Im Falle des politischen Berlins ist es eher andersherum. Dadurch, dass sich die Botschaften von SPD und CDU seit Jahren ähneln und seit Jahren um eine schrumpfende Mitte immer enger kreisen, werden sie auch in der Außendarstellung flacher. Selbst der größte Propagandist kann wohl kaum zum 20. Mal die gleiche, gescheiterte Botschaft schön darstellen. Je schlechter es um das Produkt bestellt ist, desto schlechter wird auch sein Marketing – weil man um ein schlechtes Produkt ohne Hoffnung auf Verbesserung auch keine gute Werbung bauen kann, die nicht eine dreiste Lüge wäre. Und ein System, das aus alten Zwängen heraus die Realität ignoriert und jeden frischen Wind aussperrt, wird den Mief nicht loswerden und man wird ihm früher oder später schon auf den ersten Blick ansehen können, dass man zu seiner Verteidigung nichts mehr zu sagen hat.
Egal was man sagt und plakatiert, es wird immer fahler und alles, was aus ihren Mündern so gefiltert rinnt, wird von einer eigentümlich unerträglichen Langeweile umnebelt.
Das Sinken von CDU und SPD ist ein fundamentaler Trend, der seit nunmehr einem Jahrzehnt anhält und nur durch kurze Aussetzer, Turbulenzen und Schwankungen kurzzeitig überlagert wird.
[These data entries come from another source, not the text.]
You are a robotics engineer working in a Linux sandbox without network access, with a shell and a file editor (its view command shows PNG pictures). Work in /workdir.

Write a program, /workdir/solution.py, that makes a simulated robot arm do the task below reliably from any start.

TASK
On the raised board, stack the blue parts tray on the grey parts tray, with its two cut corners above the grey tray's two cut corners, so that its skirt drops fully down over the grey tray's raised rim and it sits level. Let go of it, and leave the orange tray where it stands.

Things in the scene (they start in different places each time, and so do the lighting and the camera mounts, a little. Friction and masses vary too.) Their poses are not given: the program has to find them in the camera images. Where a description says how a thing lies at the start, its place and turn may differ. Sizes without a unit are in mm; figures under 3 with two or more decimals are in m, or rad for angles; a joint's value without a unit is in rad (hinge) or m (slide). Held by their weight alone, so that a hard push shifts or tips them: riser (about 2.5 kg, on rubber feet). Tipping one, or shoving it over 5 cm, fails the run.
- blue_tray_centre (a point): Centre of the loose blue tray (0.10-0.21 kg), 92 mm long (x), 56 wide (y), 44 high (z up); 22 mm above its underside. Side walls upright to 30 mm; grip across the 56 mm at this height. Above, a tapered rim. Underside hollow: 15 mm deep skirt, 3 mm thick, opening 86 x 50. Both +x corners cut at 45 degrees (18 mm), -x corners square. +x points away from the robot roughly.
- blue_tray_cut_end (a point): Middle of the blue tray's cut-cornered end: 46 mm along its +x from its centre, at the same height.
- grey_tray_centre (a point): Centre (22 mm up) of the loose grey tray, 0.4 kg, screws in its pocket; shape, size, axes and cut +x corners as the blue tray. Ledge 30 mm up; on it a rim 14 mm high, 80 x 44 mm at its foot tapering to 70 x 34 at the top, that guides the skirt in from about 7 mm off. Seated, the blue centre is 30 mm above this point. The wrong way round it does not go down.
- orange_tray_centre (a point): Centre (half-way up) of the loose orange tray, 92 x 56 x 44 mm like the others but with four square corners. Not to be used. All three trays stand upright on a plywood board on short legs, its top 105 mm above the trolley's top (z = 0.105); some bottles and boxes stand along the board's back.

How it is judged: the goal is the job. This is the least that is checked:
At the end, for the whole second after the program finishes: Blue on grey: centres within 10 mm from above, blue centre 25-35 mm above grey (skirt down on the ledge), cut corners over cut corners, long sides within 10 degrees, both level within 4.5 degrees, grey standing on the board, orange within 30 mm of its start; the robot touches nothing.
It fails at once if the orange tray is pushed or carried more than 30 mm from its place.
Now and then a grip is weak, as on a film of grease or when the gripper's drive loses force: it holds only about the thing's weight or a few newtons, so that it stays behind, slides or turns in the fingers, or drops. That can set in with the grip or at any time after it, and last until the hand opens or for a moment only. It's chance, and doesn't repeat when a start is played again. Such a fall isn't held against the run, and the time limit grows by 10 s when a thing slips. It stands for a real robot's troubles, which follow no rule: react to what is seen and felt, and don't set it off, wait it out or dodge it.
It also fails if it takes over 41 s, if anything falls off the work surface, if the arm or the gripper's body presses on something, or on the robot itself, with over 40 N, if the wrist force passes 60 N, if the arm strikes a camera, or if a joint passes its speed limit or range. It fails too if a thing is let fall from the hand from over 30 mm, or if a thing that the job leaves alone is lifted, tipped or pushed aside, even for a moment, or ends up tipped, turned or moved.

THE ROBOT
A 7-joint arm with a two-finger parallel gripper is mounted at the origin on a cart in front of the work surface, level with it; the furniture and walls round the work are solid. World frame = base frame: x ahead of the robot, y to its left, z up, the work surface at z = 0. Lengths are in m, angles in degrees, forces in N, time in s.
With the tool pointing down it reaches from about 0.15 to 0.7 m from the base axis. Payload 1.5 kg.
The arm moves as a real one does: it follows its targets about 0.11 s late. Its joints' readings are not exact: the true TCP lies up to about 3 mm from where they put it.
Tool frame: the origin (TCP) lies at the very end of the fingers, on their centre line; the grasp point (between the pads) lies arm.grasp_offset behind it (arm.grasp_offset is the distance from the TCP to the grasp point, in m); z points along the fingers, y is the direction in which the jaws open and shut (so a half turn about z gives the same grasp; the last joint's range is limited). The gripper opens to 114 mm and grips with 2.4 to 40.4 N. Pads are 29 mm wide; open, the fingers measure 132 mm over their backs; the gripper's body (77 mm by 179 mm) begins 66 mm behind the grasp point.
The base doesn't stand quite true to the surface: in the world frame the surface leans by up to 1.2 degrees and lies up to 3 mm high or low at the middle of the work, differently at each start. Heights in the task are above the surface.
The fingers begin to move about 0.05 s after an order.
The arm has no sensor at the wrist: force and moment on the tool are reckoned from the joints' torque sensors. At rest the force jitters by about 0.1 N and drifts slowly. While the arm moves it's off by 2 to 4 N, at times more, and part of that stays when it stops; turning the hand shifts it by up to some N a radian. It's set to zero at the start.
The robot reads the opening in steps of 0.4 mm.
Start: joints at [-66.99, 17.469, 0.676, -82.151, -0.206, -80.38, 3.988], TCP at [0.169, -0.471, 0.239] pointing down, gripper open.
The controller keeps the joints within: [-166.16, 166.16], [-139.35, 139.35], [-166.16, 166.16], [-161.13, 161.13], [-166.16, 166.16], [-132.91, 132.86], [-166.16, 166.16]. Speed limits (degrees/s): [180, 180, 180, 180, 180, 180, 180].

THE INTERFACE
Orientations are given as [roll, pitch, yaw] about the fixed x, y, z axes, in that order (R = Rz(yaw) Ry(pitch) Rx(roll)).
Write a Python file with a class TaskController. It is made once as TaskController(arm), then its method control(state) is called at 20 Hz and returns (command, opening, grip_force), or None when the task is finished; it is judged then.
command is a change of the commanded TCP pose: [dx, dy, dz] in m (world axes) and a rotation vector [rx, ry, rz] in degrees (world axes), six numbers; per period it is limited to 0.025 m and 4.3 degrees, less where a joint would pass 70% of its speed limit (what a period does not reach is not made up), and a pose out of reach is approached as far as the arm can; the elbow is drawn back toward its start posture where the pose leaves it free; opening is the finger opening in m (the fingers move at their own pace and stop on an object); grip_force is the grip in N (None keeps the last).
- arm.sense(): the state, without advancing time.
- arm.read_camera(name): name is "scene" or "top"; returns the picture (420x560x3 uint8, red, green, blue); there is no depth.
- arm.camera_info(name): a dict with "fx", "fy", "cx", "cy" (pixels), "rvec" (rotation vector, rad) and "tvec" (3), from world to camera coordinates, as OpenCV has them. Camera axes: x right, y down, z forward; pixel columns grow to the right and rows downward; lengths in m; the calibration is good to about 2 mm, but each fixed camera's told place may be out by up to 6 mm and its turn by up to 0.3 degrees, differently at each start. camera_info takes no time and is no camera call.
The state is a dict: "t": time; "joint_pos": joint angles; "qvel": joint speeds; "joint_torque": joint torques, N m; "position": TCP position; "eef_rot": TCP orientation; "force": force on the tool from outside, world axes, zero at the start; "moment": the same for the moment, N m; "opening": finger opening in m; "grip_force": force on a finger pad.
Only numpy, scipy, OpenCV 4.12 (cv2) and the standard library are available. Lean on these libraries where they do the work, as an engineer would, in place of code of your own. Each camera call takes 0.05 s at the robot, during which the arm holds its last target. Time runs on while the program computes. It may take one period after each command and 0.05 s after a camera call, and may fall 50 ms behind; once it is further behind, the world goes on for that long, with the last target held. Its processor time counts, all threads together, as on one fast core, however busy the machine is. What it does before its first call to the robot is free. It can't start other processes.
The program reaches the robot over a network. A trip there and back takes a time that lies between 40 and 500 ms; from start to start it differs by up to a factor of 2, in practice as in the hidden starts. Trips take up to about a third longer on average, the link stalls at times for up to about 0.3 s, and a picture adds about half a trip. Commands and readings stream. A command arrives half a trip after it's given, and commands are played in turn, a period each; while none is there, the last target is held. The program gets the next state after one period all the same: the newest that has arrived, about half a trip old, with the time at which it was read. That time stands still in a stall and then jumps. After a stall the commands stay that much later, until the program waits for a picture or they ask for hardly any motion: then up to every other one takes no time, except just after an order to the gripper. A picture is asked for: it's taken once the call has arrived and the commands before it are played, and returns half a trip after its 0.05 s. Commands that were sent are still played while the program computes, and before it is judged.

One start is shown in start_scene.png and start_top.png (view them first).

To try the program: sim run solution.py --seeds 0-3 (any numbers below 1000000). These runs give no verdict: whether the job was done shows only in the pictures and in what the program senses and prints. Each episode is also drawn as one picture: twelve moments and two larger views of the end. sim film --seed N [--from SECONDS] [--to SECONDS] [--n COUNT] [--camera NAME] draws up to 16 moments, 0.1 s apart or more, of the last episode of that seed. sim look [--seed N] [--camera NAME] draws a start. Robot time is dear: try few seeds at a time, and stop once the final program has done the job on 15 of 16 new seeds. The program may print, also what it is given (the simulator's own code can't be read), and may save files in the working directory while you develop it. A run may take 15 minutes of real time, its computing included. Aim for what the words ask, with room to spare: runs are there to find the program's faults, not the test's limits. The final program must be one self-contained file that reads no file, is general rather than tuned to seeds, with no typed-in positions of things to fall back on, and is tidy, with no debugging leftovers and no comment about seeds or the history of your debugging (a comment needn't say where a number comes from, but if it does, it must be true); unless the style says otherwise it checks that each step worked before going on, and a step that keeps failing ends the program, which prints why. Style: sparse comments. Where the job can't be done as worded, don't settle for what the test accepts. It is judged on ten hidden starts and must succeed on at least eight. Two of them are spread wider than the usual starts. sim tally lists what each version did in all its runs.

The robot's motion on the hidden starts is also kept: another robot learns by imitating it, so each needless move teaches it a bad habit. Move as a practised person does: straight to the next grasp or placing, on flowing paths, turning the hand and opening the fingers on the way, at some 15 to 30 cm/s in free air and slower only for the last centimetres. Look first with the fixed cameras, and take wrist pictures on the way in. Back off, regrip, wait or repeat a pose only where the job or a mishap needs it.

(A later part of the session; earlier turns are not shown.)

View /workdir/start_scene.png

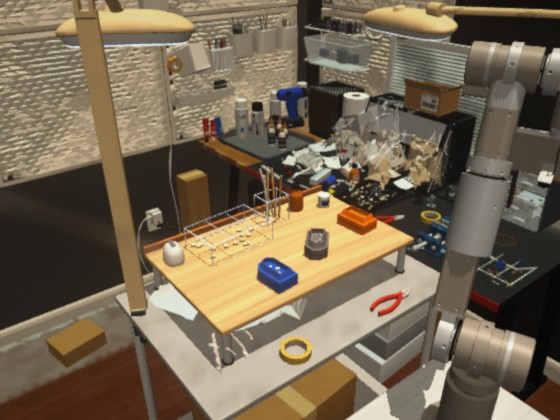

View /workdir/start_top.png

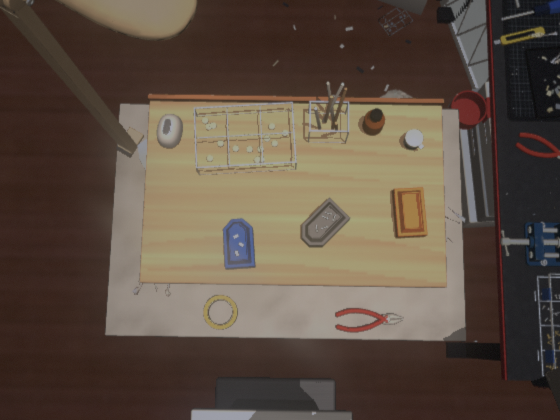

Der Trend hat einschlägig bekannte, zahllose tiefliegende politische Ursachen, hinzu kommt die Schieflage des ganzen Parteiensystems durch die Brandmauer, die immer mehr politisches Kapital, wie man so schrecklich sagt, verschlingt.
Die Vorstellung, dass man diesen Zusammenbruch statt mit einer wirklich veränderten Politik mit einem kommunikativen Geniestreich abwenden könnte, das ist schon magisches Denken und Wunderwaffen-Glaube.
Im Gegenteil: Das Letzte, was die Koalition noch irgendwie erträglich macht, sind ab und an aufflimmernde Akte der Uneinigkeit, des Chaos und ein Friedrich Merz, der tatsächlich rhetorisch noch zu den besten dieses Berlins gehört, weil er noch nicht ganz die lächerliche Sprache eines Lars Klingbeils angenommen hat. Auch diese Relikte seiner zumindest ästhetischen Anleihen an die Bonner Republik werden ihm kluge Kommunikationsberater schnell vollends ausgetrieben haben.